The Indexing based on Multiple Visual Dictionaries for Object Based Image Retrieval
Heng Qi, Milos Stojmenovic, Keqiu Li and Zhiyang Li
This paper focuses on the problem of Object Based Image Retrieval (OBIR) where the goal is to search for the images containing the same object shown in the query image. The state-of-the-art approaches of large scale OBIR are based on the bag of visual words model. In the bag of visual words model, k-means clustering is performed on the space of feature descriptors to build a visual vocabulary for vector quantization, thereby we can get an inverted file indexing for fast retrieval. However, traditional k-means clustering is difficult to scale to large vocabularies. Although the approximate k-means clustering algorithm and the product quantization(PQ) are proposed to address this problem, the information loss in these methods decreases the performance of OBIR. To reduce information loss, we propose a novel approach to build multiple visual dictionaries indexing for large scale OBIR in this paper.

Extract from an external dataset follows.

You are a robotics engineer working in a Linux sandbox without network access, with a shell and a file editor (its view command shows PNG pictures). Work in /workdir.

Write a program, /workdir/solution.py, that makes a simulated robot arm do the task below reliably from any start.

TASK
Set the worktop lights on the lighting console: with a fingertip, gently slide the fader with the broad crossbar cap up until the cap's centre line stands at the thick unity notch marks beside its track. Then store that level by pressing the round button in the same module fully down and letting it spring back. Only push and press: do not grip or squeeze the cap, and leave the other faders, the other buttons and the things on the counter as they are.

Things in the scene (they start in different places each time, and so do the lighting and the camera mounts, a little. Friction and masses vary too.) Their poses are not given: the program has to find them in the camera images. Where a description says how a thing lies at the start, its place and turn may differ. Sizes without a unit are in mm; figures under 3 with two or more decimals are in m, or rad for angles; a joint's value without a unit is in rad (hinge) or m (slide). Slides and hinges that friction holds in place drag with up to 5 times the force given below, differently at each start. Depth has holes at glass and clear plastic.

Differing from existing methods, the proposed approach includes three novel contributions. Firstly, we use multiple visual vocabularies built in multiple sub-spaces for vector quantization instead of a single visual vocabulary. Secondly, visual dictionary indexing is proposed, which is more discriminative than inverted file indexing. Thirdly, except for the TF-IDF weighting scheme, a new weighting scheme is introduced to compute the final scores of the relevance of an image to the query more accurately. To evaluate the proposed approach, we conduct experiments on public image datasets. The experimental results demonstrate very significant improvements over the state-of-the-art approaches on these datasets.
Keywords: Object based image retrieval, bag of visual words model, visual vocabulary, inverted file, visual dictionary.